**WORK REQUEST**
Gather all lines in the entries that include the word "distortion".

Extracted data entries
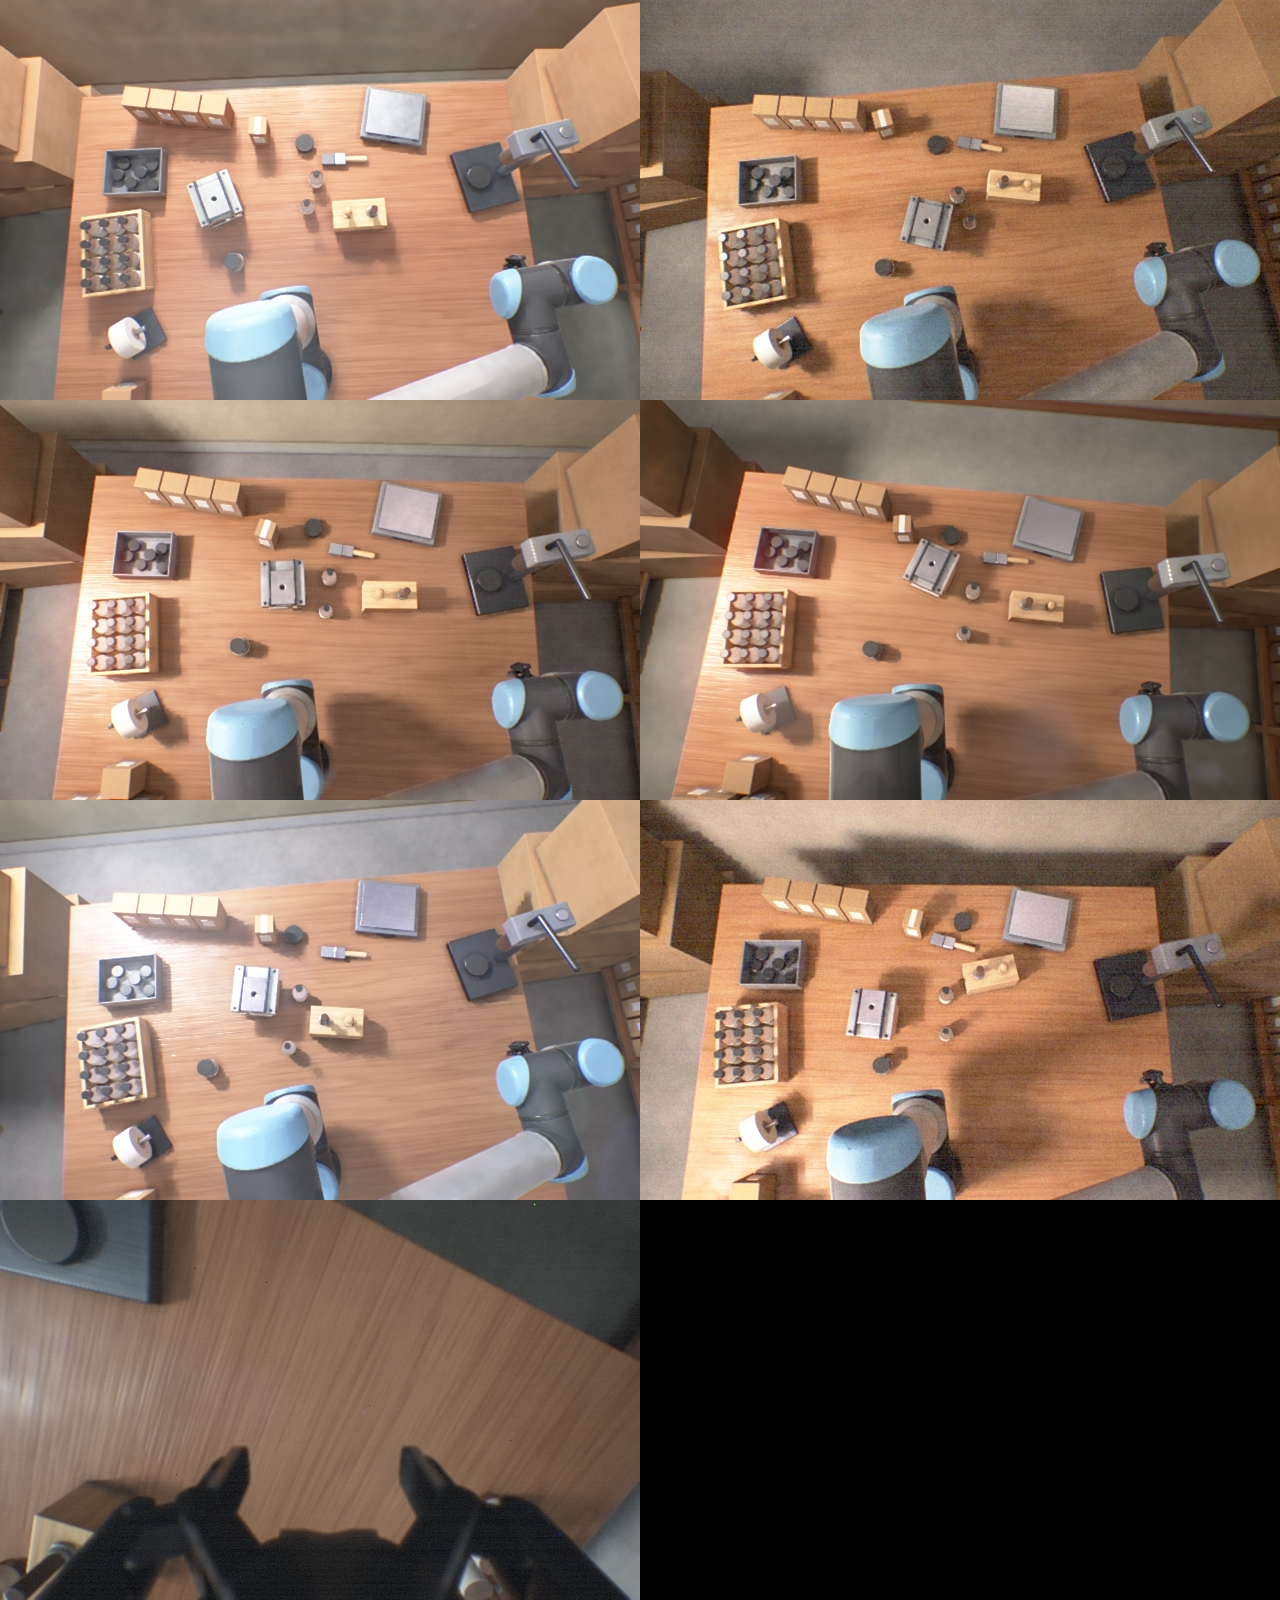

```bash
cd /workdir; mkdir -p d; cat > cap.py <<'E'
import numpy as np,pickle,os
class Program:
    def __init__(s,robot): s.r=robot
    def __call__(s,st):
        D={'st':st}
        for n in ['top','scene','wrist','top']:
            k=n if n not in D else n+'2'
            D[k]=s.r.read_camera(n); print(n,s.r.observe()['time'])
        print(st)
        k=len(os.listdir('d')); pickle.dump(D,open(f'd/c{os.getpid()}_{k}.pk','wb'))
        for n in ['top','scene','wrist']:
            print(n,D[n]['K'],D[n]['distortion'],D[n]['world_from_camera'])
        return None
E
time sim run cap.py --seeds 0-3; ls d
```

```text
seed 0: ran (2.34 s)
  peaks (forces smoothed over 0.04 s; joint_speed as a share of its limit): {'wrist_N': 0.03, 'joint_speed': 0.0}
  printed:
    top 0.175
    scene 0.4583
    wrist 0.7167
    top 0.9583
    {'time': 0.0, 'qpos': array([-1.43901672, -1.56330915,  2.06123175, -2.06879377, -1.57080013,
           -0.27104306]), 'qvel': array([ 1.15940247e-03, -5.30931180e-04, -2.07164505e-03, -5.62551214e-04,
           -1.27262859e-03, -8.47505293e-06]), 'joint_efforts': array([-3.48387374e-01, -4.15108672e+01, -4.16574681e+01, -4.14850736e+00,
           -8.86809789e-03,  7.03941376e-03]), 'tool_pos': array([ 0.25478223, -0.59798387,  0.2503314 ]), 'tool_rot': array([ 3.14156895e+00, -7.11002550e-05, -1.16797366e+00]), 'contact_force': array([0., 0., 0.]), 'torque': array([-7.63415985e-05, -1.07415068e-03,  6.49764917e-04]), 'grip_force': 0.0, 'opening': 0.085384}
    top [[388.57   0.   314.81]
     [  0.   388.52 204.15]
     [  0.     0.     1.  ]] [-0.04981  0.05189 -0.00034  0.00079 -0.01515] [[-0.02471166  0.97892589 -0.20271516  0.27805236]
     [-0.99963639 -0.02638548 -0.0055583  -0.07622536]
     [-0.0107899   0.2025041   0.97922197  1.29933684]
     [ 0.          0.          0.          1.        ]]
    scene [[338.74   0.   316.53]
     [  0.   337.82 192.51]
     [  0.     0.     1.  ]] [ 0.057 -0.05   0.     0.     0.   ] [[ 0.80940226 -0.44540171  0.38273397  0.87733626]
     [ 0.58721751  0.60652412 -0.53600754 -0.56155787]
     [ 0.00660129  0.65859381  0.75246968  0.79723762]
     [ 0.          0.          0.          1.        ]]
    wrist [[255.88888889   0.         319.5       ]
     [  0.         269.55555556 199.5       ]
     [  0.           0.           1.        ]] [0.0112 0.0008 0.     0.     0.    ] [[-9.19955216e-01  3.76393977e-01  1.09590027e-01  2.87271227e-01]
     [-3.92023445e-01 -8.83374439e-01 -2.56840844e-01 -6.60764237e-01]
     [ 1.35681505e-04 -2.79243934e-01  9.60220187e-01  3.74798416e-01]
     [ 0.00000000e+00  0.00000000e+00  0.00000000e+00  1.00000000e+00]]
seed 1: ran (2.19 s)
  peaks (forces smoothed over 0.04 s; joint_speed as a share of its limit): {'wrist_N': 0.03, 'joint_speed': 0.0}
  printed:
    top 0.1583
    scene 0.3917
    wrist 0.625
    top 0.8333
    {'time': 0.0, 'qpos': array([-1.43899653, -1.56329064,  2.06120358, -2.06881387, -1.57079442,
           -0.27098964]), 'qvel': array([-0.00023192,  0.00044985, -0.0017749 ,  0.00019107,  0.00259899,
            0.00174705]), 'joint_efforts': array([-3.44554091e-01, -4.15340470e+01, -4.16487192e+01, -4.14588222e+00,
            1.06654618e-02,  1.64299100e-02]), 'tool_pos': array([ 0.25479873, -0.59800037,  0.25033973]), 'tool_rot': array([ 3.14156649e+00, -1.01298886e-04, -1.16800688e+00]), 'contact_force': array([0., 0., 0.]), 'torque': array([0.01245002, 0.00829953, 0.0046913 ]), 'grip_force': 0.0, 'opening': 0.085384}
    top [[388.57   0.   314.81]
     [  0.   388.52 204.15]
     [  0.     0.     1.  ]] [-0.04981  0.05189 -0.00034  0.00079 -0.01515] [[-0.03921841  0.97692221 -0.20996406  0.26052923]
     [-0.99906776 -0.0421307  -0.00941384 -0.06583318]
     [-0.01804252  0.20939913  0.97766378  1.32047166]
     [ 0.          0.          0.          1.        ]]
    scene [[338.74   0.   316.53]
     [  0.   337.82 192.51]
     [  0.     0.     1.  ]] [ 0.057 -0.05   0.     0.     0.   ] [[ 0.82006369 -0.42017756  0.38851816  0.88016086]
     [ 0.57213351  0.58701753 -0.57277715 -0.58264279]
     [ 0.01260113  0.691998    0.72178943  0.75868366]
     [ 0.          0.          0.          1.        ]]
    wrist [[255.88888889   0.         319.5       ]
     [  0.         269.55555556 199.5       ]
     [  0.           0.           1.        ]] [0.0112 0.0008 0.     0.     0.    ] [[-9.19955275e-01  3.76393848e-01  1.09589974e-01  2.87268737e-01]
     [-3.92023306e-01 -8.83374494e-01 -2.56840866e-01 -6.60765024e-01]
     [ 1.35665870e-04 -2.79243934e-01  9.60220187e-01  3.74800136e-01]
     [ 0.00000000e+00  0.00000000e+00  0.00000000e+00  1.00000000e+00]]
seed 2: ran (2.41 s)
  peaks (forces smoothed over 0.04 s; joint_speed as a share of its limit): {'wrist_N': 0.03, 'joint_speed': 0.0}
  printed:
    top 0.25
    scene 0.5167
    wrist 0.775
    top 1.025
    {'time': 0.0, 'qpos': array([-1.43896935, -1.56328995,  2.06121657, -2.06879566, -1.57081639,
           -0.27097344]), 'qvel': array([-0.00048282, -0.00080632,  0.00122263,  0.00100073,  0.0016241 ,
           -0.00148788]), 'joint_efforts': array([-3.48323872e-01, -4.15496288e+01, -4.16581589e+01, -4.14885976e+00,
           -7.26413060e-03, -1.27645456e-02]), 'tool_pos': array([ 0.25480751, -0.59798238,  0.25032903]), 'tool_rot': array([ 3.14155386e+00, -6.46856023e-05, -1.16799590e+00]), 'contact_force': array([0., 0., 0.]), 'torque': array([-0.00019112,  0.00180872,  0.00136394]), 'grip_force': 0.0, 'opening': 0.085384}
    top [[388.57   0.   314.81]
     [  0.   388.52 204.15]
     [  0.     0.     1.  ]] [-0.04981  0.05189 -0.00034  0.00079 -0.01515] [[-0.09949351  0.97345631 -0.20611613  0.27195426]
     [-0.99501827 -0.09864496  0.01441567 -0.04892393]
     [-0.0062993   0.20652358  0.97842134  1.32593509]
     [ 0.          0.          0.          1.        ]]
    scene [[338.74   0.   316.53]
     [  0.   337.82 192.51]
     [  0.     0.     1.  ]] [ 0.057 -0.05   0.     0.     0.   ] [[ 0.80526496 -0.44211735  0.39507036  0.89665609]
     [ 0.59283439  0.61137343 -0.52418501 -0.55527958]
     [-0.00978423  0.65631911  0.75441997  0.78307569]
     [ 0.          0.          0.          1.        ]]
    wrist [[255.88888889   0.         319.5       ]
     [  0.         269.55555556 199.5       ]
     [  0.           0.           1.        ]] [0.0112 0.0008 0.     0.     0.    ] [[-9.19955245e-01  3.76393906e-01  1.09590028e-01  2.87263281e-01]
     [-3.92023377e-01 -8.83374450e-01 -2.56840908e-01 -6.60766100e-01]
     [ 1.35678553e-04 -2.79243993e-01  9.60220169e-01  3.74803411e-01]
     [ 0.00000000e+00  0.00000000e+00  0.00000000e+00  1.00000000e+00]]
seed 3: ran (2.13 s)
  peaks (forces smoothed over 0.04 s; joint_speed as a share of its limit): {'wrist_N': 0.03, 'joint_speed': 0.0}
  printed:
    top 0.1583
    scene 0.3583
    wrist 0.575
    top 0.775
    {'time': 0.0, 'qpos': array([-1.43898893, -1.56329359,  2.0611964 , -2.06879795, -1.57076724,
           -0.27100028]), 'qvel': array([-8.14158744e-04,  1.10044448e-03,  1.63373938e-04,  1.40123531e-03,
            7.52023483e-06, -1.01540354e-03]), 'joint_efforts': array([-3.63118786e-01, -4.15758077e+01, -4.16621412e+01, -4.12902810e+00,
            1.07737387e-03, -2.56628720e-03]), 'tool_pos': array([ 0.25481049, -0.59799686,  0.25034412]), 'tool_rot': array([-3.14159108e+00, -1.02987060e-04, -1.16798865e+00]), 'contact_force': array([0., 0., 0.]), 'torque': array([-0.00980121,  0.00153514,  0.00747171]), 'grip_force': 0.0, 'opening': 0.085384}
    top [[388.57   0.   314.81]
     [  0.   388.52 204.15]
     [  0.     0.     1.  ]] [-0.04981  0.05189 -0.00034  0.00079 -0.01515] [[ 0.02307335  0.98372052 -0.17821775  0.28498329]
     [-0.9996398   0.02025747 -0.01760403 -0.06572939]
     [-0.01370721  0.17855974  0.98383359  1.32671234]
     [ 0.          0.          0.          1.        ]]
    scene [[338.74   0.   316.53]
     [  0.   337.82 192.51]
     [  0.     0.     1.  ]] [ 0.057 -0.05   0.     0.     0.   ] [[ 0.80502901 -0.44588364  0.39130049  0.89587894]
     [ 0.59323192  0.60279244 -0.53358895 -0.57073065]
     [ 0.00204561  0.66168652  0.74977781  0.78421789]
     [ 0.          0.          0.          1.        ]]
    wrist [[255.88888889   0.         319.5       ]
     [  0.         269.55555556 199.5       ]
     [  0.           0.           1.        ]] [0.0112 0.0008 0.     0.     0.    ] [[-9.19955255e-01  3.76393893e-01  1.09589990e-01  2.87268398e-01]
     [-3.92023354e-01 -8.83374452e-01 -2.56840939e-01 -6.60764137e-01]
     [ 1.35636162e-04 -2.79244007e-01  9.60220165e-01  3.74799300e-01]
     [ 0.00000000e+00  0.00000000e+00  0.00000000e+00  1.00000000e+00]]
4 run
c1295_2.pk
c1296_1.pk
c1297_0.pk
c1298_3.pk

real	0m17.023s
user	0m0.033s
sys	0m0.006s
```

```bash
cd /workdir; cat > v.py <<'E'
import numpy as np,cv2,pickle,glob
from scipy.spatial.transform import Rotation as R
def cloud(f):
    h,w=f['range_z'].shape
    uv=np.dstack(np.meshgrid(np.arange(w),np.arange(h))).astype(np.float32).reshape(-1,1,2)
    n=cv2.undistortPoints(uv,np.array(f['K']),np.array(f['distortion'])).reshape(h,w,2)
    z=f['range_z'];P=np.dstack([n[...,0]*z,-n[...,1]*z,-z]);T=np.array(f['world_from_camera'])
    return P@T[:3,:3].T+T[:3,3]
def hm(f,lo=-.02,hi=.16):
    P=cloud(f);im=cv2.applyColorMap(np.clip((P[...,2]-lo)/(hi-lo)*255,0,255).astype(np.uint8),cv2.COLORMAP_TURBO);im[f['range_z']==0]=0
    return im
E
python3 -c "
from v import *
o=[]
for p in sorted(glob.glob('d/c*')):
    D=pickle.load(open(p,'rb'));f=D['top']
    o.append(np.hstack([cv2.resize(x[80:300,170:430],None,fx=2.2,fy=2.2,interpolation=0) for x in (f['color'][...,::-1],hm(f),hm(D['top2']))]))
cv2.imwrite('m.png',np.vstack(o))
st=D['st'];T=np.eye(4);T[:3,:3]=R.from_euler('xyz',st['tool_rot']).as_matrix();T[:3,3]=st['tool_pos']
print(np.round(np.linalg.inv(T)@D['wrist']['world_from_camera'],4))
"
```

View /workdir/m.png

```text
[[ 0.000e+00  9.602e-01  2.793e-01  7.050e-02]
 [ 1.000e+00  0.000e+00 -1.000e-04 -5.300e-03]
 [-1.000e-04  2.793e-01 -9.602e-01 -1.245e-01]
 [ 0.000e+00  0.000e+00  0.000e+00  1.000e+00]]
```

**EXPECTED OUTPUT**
            print(n,D[n]['K'],D[n]['distortion'],D[n]['world_from_camera'])
    n=cv2.undistortPoints(uv,np.array(f['K']),np.array(f['distortion'])).reshape(h,w,2)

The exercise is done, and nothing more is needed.